Eu sou uma pessoa tão distraída, que no dia que eu recebi o maior elogio da vida, eu simplesmente não entendi.

Foi assim: a Joana Monteleone , lendo as minhas histórias me falou algo como “o jeito que você escreve sobre drinks me lembra muito a M.F.K. Fisher, ela é a sua cara, gêmeas”.

Eu anotei a dica e encomendei dois livros da escritora para conhecer: “Consider the Oyster” (algo como Dê uma chance para a Ostra) e o “How to cook a wolf” (Como cozinhar um lobo).

Semana passada eu peguei os livros para ler e comecei também a pesquisar sobre a vida da nossa musa. Resumindo: Estou completamente apaixonada. Que mulher inspiradora! Fiquei envergonhada de não ter conhecido antes. Acontece, ainda bem que nunca é tarde.

Mary Frances Kennedy nasceu em 1908 no estado de Michigan poucos minutos antes do dia 04 de julho e por sorte não recebeu o nome de Independencia, como queria seu pai, um pequeno editor de jornal de bairro.

Mary começou a escrever poesia aos 5 anos e na adolescência trabalhou como “frila” no jornal do pai escrevendo até 15 artigos por dia. Foi nessa época que aprendeu a escrever rápido e a prender a atenção do leitor sem ser chata.

Não era uma aluna exemplar, mas acabou indo fazer faculdade na UCLA na Califórnia, onde conheceu seu primeiro marido Al Fisher.

Depois do casamento, os pombinhos velejaram até a França onde Al foi fazer seu doutorado em letras enquanto Mary estudava Belas Artes e deleitava-se com todos os prazeres que a culinária francesa é capaz de oferecer: queijos, vinhos, sobremesas e muitos cremes.

E ainda tem pão crocante saindo do forno, geléia de morangos colhidos na hora e batatas fritas crocantes, mas não uniformemente douradas.

Mary era especialmente fascinada pela pequena e suculenta couve flor que comprava fresca no mercado local e preparava gratinada boiando no creme de leite e na manteiga.

Foi nessa época que Mary aprendeu a comer ostra, tema do primeiro livro dela que eu li.

O livro começa contando a saga da ostra pela sobrevivência no mar agitado e tudo que essa pequena preciosidade enfrenta até poder ser degustada fresca acompanhada de champagne bem gelada.

A forma como Mary descreve, se lá pelo terceiro, quarto capítulo você não está de joelhos implorando para comer ostra é porque o seu desejo está morto por dentro.

Poetisa do apetite foi a descrição que o autor John Updike deu para M.F.K., mas a definição da sua escrita que eu mais gosto é a seguinte “ela escreve de comida como os outros escrevem de amor, só que melhor”.

Mary era daquelas pessoas que sabia viver.

Depois de passar uma temporada com o querido Al na França, ela volta para a Califórnia onde conhece o artista plástico Dillwyn “Tim” Parrish, o grande amor da sua vida.

Quando se conheceram Mary ainda era casada com Al e Tim era casado com Gigi, uma atriz de Hollywood. Os casais eram vizinhos e foram ficando amigos. Até que Mary e Tim se apaixonaram.

Mary conta que se declarou ao crush em uma conversa ao pé do piano, já Gigi afirma que a ex amiga deitou pelada depois do jantar na cama do marido quando ela não estava. Fato é que Mary e Tim acabaram juntos e se mudaram para Suíça.

Com Tim, o talento de Mary floresceu e ela começou a publicar livros profissionalmente. Seu estilo é direto, irônico e muito subjetivo.

E o melhor de tudo é que ela escreve despudoradamente, sem em nenhum momento esconder sua vontade, seu desejo e suas muitas sonecas da tarde.

Mary escrevia para distrair as dores do marido para quem lia suas histórias em voz alta.

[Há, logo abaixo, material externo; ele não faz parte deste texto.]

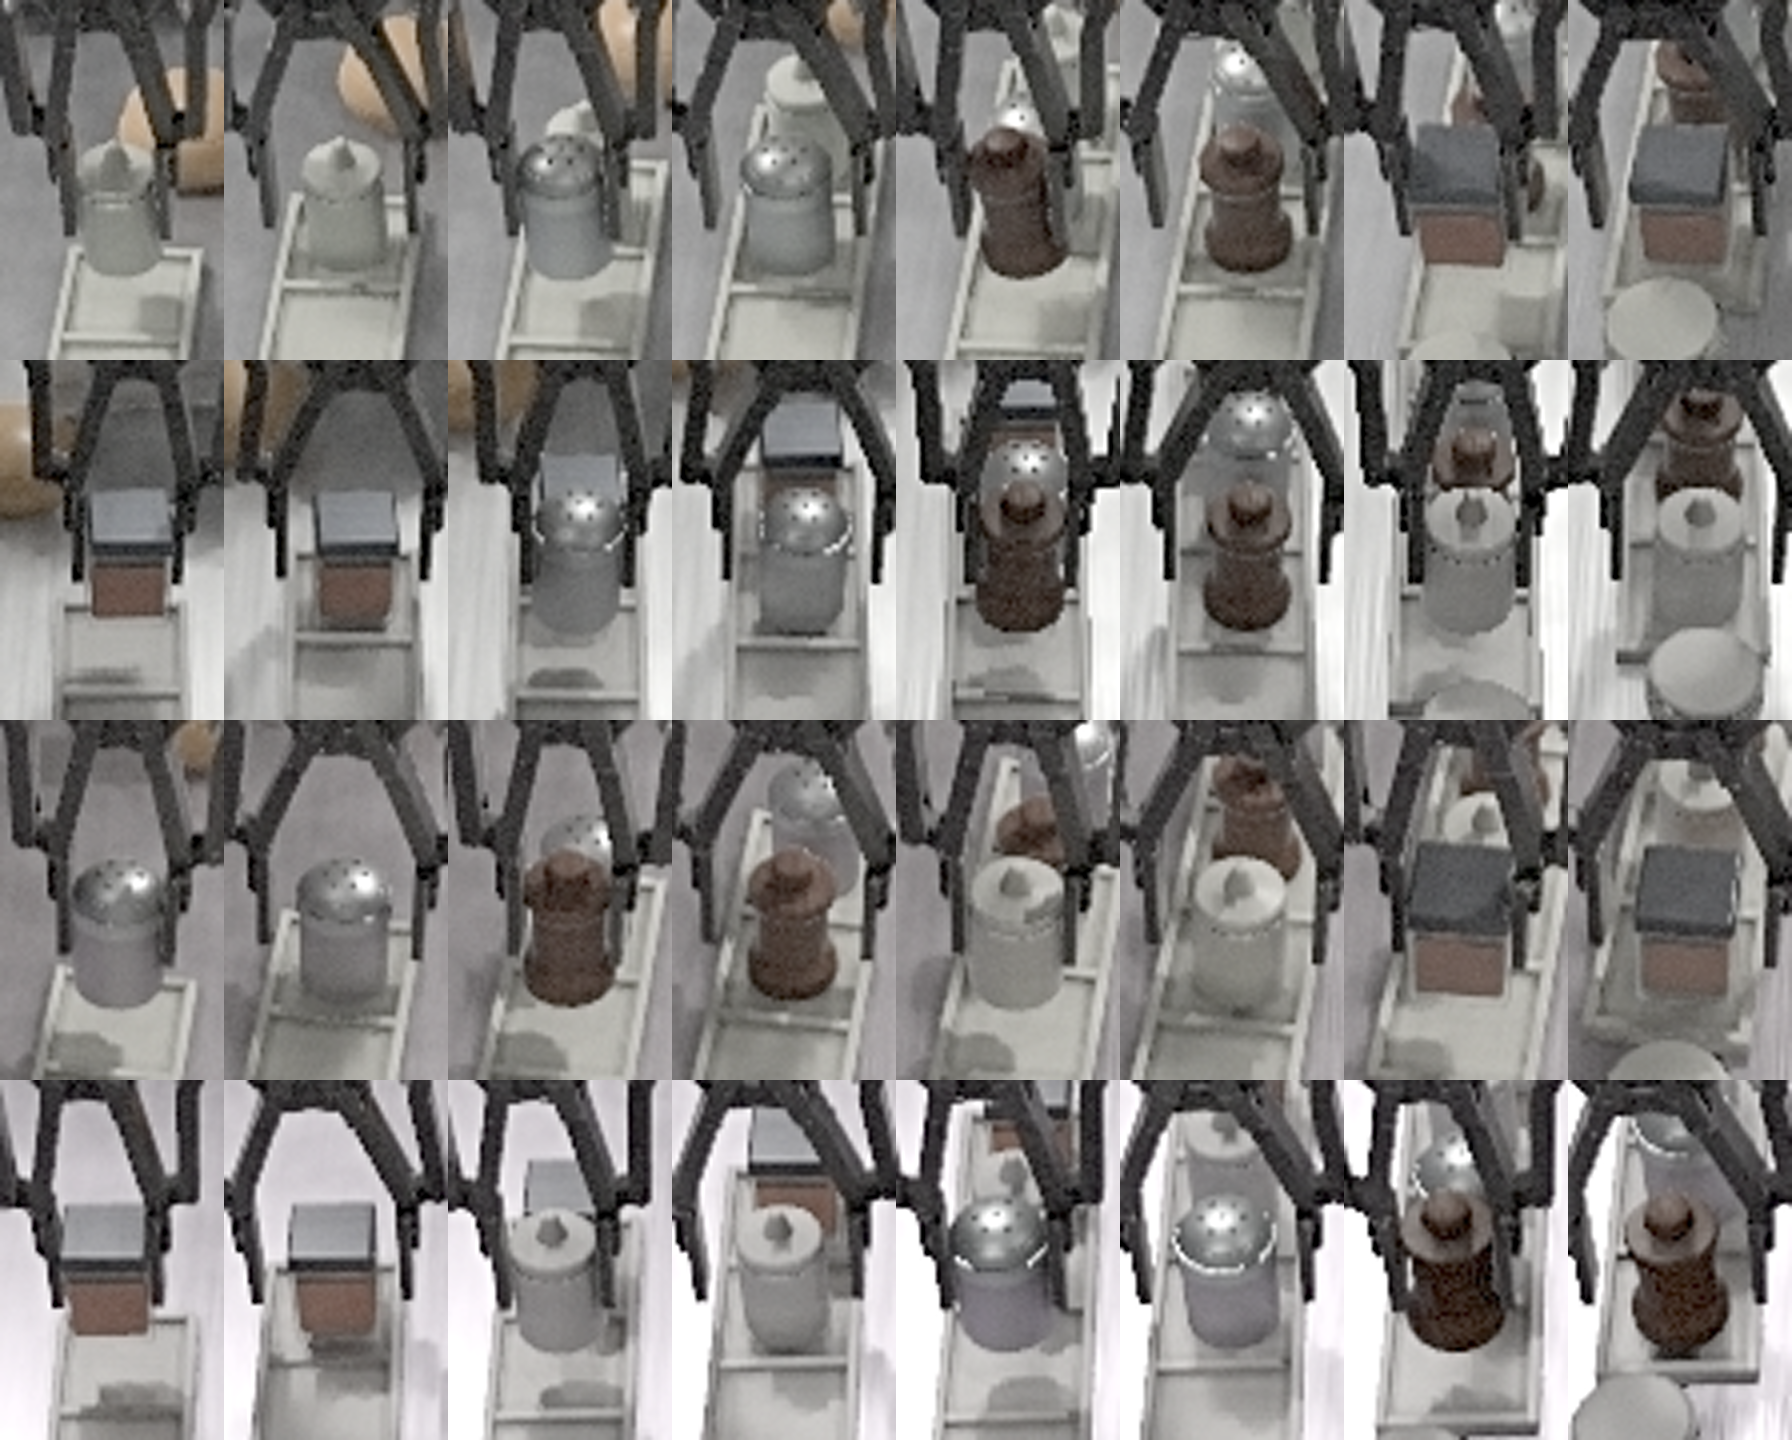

Tim sofria de Tromboangiite Obliterante, uma doença debilitante muito grave e dolorosa que leva a necrose das extremidades e por isso o paciente acaba precisando fazer diversas amputações.

Tim sentia dores muito fortes e a medicação que ele precisava não estava disponível nos EUA, onde o casal voltou a morar durante a Segunda Guerra. Mary chegou a fazer uma petição para o presidente Roosevelt para conseguir importar o remédio, mas nada feito. Com dores cada vez mais fortes, Tim acabou suicidando-se com um tiro em 1941.

No ano seguinte Mary publicou How to cook Wolf. Viúva, passando pelo racionamento de comida e de gás durante a guerra, nossa musa escreveu este livro que deveria ser leitura obrigatória em 2020.

O lobo do título é uma metáfora para fome e o livro é uma espécie de guia de como manter a graça, a beleza e a dignidade em tempos obscuros e com escassez.

Só ela para fazer isso de uma maneira leve, engraçada e até enobe. É um deleite. O jeito que ela explica como cozinhar o último ovo do racionamento transforma uma situação desesperadora em uma obra de arte lírica.

E ela mesma explica “como a maioria dos humanos eu estou com fome e as nossas três necessidades básicas são comida, segurança e amor…então quando eu escrevo sobre fome, na verdade eu estou escrevendo sobre o amor e da minha fome por ele”.

Depois da morte de Tim, Mary casou-se novamente teve duas filhas, escreveu roteiros para hollywood e publicou no total 27 livros, sempre comendo e bebendo do bom e do melhor e escrevendo sobre o prazer de se deliciar `a mesa. “Primeiro a gente come, depois a gente faz todo o resto”, dizia.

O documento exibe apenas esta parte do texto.